I don’t know what the temps are like where you are, but here in the high desert, Fall is officially here. The crisp bite of the air trumps what warmth the sun is still putting out, and today I couldn’t leave the house without a vest. It’s skirt and tall boot weather, put a hat in your pocket weather, smell of woodsmoke weather.

This weather, this season has always been comforting to me, more than any other. It’s the sense of transition, maybe, or the approach of the hermit season just ahead, when we pile under covers, and drink hot soup, and read for hours after the sun goes down.

Last week–on the autumn equinox itself, actually–I had the pleasure of seeing The Felice Brothers and OCMS sing out the summer, in the last outdoor show of the season. The night was cold, the beer was colder, and I think even the stars were giddy. It was newly banjo-picking weather, hay bale weather, shushushushing through fallen leaves weather. I was fiddle-drunk and head-over-heels again with my season.

This afternoon, I watched golden light on golden leaves, and shrugged off some of that smell I told you about when we began.
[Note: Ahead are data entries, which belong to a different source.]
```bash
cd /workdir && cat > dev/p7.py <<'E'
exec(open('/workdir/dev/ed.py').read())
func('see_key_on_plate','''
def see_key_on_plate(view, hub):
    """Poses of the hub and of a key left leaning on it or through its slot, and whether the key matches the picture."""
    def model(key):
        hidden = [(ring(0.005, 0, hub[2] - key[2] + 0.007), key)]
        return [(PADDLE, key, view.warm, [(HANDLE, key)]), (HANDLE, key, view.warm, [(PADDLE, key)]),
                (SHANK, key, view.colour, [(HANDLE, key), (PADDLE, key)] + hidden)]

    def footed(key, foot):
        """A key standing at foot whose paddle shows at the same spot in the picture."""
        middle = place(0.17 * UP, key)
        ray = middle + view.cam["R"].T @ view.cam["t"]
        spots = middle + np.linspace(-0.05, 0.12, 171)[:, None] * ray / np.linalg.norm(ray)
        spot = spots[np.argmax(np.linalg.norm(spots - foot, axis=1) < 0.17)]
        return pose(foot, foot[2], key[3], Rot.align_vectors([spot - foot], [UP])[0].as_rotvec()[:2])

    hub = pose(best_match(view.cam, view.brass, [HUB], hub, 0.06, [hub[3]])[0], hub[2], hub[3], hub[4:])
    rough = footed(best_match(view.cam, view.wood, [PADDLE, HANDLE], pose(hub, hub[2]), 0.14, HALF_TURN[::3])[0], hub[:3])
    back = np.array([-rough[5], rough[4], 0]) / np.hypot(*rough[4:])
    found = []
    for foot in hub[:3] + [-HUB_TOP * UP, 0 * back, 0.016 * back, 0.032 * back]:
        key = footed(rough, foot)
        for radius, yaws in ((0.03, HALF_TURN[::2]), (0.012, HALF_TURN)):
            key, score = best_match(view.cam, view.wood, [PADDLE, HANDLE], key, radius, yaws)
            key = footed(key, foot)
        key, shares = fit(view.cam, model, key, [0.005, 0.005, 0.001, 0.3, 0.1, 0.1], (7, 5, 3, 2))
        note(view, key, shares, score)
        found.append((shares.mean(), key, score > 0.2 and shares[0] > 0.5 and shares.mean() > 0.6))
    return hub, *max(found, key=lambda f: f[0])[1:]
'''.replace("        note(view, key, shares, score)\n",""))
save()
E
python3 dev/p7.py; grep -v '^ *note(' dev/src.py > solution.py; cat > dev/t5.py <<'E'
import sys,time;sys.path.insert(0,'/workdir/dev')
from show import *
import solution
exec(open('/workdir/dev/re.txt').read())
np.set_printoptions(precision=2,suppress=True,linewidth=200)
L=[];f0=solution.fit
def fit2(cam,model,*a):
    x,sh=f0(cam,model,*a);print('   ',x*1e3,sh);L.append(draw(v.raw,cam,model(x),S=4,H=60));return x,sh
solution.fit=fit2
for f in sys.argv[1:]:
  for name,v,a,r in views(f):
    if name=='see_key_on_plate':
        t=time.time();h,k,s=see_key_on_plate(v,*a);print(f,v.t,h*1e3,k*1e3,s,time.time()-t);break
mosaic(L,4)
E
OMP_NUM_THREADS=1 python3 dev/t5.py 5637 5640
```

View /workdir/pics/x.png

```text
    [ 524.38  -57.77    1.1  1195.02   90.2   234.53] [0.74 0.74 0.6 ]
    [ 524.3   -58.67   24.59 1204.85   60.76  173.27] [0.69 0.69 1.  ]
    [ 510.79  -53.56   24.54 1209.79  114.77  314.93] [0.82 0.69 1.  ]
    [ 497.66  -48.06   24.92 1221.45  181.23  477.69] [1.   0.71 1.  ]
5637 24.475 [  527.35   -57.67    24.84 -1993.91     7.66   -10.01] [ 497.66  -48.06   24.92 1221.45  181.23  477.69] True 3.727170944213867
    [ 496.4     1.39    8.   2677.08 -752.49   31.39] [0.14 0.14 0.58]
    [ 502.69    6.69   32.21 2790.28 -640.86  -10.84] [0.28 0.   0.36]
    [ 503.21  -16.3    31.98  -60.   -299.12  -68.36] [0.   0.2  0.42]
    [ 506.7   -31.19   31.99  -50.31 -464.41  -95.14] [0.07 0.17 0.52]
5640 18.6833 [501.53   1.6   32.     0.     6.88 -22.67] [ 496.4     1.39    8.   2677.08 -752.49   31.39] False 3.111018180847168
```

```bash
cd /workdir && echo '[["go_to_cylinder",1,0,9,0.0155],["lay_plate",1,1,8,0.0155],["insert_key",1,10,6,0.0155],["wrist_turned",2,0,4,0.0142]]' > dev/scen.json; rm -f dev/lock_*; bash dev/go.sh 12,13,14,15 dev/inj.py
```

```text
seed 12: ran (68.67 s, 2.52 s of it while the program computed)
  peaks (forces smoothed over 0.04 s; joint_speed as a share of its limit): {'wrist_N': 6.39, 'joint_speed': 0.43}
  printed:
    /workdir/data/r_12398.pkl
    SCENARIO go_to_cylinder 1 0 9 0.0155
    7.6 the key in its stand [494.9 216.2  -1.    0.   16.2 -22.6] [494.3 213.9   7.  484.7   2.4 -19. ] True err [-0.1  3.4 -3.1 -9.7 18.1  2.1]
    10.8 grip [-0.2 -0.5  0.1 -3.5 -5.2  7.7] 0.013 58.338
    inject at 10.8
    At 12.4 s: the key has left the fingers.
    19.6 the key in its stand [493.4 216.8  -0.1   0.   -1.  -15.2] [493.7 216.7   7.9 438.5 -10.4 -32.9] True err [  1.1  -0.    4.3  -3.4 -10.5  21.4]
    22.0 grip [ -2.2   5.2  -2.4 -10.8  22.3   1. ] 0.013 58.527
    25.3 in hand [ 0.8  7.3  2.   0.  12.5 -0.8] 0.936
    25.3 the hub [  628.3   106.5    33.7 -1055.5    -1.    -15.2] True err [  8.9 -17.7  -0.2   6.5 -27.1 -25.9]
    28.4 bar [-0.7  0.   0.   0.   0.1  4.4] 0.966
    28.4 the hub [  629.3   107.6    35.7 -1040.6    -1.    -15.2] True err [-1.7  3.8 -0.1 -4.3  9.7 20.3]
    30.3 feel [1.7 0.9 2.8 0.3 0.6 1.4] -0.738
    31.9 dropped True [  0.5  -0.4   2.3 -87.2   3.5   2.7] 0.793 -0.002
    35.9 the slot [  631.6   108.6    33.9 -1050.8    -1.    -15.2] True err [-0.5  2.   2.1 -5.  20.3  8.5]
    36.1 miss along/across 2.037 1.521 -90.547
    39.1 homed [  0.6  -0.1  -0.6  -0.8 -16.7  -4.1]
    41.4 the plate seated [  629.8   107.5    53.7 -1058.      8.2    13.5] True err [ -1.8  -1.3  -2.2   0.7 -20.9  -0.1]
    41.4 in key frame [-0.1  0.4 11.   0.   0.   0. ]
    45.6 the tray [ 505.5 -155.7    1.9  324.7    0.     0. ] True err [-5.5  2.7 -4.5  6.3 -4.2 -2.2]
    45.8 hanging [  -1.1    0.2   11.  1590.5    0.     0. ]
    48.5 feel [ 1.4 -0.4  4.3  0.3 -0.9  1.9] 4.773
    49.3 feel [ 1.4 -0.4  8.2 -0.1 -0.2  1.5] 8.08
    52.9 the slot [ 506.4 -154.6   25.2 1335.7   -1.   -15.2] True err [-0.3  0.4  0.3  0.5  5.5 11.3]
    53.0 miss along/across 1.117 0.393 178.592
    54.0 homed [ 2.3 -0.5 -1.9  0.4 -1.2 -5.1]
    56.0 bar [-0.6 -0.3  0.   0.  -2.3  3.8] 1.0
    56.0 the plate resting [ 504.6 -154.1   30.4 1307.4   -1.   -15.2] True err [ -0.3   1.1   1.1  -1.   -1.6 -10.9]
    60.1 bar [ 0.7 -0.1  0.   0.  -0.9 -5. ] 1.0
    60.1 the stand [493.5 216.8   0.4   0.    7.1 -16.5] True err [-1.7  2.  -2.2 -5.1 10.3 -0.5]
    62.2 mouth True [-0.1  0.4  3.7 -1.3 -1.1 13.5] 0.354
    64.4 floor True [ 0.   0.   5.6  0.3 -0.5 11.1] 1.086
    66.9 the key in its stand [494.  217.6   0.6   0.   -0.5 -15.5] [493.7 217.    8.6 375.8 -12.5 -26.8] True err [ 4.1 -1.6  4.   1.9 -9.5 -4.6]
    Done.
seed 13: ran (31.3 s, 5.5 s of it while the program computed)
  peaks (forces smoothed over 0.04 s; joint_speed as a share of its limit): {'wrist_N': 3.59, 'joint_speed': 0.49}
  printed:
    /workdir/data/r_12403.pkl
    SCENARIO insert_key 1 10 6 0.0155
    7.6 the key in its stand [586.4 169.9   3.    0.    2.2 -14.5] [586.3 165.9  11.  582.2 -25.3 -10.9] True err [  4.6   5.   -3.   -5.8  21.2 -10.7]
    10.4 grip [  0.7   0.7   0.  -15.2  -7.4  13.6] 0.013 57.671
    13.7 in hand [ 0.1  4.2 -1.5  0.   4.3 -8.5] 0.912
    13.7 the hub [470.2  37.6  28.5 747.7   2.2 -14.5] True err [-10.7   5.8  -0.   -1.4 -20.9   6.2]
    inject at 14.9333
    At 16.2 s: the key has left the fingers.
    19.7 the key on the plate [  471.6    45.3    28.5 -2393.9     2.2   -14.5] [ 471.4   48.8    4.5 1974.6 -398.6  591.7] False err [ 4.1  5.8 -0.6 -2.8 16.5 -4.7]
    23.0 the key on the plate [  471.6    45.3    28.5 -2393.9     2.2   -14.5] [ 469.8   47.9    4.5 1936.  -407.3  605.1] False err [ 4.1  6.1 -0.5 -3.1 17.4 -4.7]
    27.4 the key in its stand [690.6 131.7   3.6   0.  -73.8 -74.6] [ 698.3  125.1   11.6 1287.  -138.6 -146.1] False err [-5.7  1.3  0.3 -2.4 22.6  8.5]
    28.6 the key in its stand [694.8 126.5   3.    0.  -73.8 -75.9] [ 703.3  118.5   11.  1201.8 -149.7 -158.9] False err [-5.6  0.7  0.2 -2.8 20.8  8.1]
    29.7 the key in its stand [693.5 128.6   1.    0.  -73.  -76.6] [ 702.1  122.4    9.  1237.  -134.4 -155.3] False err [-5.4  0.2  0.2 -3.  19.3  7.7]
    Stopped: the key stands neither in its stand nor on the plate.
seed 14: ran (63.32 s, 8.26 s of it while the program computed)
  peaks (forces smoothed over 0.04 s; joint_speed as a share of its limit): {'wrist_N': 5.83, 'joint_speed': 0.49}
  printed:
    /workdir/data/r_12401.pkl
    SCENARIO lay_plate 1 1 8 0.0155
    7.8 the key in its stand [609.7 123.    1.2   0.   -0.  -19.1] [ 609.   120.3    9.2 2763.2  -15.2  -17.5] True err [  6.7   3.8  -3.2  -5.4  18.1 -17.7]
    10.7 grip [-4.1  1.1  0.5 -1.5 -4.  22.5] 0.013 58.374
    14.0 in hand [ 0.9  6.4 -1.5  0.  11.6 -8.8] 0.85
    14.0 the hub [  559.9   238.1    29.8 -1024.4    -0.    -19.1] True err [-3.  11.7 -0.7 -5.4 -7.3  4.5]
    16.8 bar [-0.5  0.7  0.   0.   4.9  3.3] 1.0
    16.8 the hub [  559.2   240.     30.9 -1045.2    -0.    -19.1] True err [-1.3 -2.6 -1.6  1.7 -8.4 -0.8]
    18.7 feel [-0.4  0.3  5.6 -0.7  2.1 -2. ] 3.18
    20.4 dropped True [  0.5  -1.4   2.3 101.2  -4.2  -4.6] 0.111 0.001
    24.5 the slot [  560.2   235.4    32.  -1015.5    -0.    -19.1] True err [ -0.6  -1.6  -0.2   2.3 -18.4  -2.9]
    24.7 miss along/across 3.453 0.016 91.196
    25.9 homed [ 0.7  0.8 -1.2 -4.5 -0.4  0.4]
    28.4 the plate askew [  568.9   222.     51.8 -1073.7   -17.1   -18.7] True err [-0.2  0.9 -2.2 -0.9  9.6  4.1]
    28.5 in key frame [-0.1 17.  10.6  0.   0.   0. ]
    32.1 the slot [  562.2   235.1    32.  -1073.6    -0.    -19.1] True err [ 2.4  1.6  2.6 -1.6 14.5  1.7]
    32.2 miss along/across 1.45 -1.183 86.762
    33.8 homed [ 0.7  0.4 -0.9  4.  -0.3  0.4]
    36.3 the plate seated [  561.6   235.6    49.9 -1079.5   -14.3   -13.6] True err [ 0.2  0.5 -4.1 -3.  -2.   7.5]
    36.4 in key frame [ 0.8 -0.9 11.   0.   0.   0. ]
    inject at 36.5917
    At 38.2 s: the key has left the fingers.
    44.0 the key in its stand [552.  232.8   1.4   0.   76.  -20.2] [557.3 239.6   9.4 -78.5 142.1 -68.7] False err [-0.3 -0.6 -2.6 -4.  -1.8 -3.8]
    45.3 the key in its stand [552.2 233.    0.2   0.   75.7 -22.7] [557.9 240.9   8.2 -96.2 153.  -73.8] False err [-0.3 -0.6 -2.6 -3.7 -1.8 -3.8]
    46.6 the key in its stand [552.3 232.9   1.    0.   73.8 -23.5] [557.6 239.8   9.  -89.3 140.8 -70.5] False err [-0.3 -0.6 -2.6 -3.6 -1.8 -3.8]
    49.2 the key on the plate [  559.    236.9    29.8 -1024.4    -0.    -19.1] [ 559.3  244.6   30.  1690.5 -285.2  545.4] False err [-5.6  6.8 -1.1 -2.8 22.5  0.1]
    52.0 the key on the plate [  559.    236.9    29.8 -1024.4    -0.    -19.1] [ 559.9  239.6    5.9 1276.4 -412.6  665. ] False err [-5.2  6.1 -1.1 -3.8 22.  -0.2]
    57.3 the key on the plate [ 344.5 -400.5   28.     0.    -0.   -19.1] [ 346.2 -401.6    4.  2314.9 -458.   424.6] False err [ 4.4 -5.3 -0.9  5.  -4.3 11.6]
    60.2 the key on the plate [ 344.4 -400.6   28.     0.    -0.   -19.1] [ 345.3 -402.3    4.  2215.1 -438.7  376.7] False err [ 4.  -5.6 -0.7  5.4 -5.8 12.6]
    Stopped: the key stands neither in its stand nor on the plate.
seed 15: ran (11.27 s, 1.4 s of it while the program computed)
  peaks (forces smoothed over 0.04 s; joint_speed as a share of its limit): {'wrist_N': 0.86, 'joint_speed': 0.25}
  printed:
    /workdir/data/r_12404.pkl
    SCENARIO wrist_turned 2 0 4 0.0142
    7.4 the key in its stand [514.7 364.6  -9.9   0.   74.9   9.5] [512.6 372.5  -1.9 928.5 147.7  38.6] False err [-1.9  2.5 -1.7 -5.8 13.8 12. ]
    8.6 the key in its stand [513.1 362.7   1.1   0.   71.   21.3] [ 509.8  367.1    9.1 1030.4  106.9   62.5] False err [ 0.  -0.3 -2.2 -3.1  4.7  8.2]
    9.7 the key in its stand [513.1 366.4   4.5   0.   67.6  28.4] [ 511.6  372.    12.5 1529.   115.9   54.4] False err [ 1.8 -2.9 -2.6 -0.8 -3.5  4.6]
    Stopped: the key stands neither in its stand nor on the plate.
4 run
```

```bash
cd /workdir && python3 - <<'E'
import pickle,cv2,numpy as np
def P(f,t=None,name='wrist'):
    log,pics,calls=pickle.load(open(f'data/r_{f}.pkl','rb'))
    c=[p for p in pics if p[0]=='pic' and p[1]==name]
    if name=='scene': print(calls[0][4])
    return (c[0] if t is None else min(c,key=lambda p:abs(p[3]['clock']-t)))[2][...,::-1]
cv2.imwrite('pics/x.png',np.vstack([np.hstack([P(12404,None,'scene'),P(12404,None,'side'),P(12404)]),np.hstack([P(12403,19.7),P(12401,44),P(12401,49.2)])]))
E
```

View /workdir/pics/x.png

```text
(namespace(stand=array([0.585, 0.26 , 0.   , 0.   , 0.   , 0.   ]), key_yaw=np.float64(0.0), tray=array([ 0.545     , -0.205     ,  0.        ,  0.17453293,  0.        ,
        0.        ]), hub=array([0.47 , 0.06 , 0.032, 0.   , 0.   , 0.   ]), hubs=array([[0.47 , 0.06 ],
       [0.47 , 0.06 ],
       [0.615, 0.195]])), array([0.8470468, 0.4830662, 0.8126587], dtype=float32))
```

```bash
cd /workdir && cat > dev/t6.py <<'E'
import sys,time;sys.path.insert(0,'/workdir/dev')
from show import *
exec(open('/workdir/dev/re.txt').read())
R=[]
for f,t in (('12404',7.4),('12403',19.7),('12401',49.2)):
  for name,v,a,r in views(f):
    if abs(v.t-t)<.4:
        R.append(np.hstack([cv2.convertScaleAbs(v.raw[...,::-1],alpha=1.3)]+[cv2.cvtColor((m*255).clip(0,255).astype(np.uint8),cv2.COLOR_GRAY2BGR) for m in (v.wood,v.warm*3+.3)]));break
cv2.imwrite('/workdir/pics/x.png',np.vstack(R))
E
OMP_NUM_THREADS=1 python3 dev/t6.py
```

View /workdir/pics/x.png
Tonight, I’ve conceded to close one window, but the brisk air still filters in the others, and I feel its fingers brush past me as I’m chopping onions in the kitchen, an all-weather dog at my feet. Did I mention it’s Crock Pot weather? I’ve been stewing, and I’ve been stewing. I’ve said what I can about the one; the other I’ll tell you about soon.

If you’re lucky enough for Fall to have reached you, pull on some warm socks, make a cup of tea, and say howdy along with me. She’ll be gone long before I’m ready to see her go.

5 Responses to Something Dark, and Fall Sunlight

  1. Catherine (South Carolina)

    Jess,

    That “tiny, fierce, impotent, brandished point of love” is more powerful than you may know at this moment in time.

    May the textures, colors, smells and cooler temps of this transitional season bring you peace.

    • C–I don’t think I ever doubt how powerful it is… Just sometimes I feel like such an imperfect vessel for that power. But I keep trying!

  2. Hi, Jesse – My name’s Virginia Eddy, and your aunt Catherine and I became friends in college. It’s one of those friendships that covers a lifetime. We carry each other in our hearts.

    Anyway, she sent me a link to this site. I’m a trauma surgeon, and I’m also a medical educator – I’ve run the third year surgery rotation for the medical students at two medical schools over the last 15 years. Catherine thought I would like this post, and she was absolutely right. In fact, I’m going to send a link to it to my students. It’s easy to get caught up in the drama and technology of what we do, but fundamentally, ours is an endeavor to share compassion with another human in their time of need, no matter what their station in life.

    I also look to Fall as a time of spiritual reclamation.

    Your post moved me, and in doing so, I believe it will move my students and residents.

    • Wow. Virginia–Thank you. That reminder of the importance of compassion benefits me and my patients every day, and I’m sure your students will appreciate the reminder, whether now or later in their practice. It’s an every day struggle to be brave and open in the face of what we see of life out here in the trenches. Thank you for reading.